Infant Mental Health is defined as 'young children's capacity (from birth to 5 years) to experience, regulate, and express emotions, form close and secure interpersonal relationships, and explore the environment and learn within the context of family and cultural expectations.'(Zero to Three, 2016).

There has been a shift in ABC collective thinking in relation to child mental health whereby there was more focus on future outcomes rather than the here and now.

A focus on IMH has progressively become a core practice for ABC Programmes.

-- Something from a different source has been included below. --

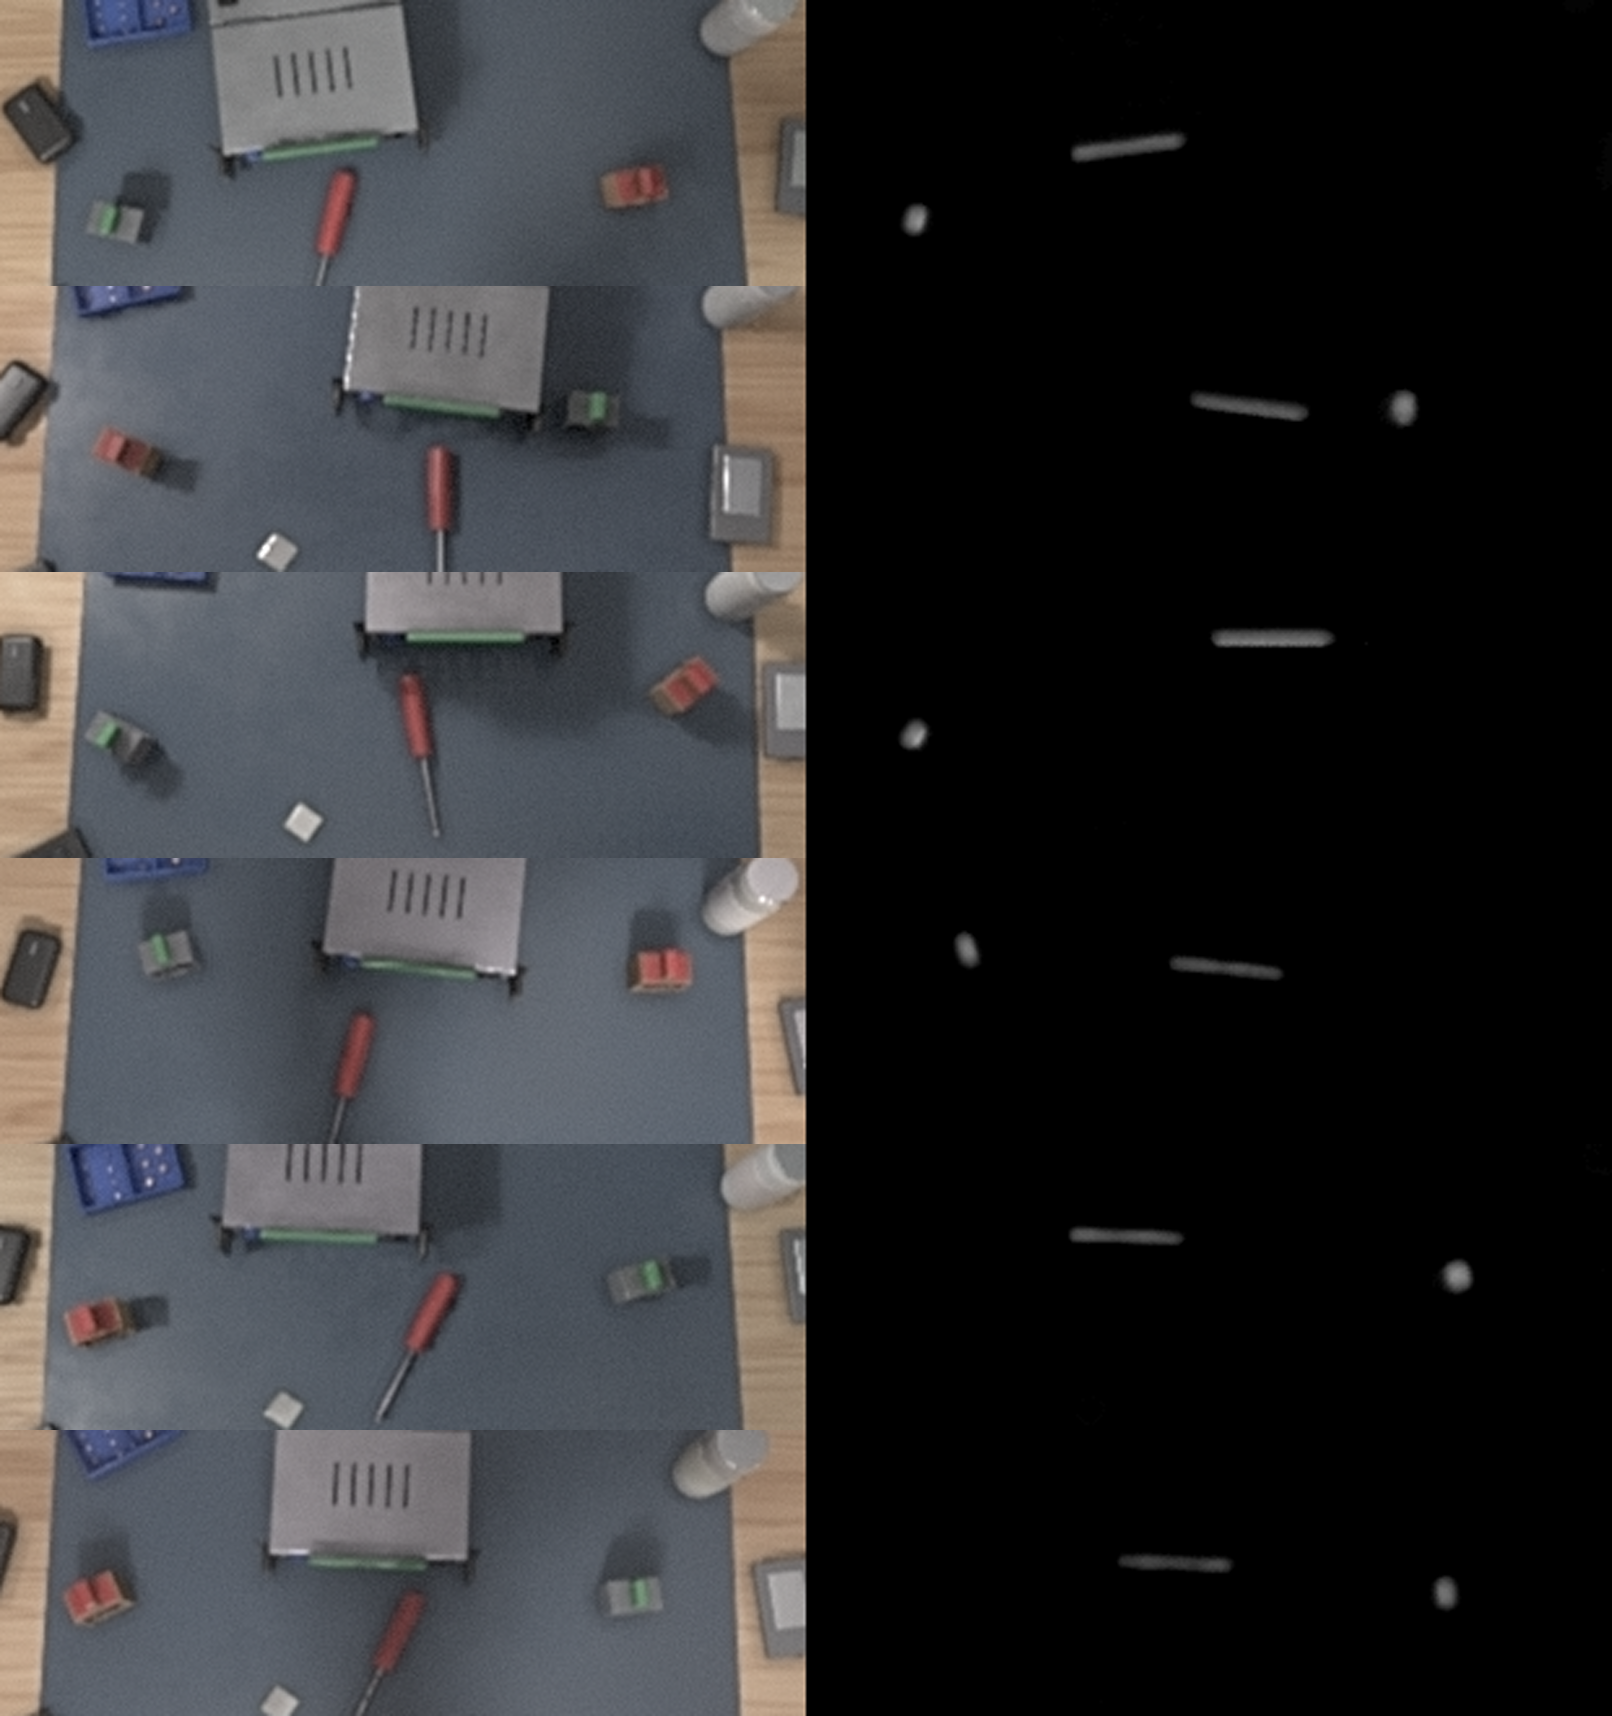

It continues to grow concurrently with the range of other evidence-based practices ABCs deliver to provide 'ecosystem' solutions to the challenges facing communities experiencing disadvantage.

The ABCs have developed an IMH Framework, including an IMH Organisational Culture to align and embed IMH throughout ABC interventions.  This Framework outlines a continuum of IMH work across service delivery, capacity building and systems change, delivered at a promotion, prevention and early intervention levels.

Children’s Oral Language

Oral language underpins communication with other people: it refers to the ability to talk and understand what others say effectively.

The Area Based Childhood Programme prioritises a focus on supporting children’s oral language as these essential skills impact on all aspects of a child's life, including their social, emotional, and educational development and are core to helping a child realise their full potential.

The ABC Programme provides a community-based social model of care, whereby speech and language therapists work within the community in partnership with babies, toddlers, children, parent(s)/caregiver(s), families, and diverse community and statutory services to support oral language development of all children with a core focus on prevention, promotion, and early intervention from birth. These services begin in the pre-birth period of development and continue across childhood to contribute to optimal oral language and communication development for young children.

The ABC programme will launch their Oral Language Paper, exploring the Practice and Policy issues, within the next few months and this will be hosted on the websites of the individual sites and on the National Tusla website.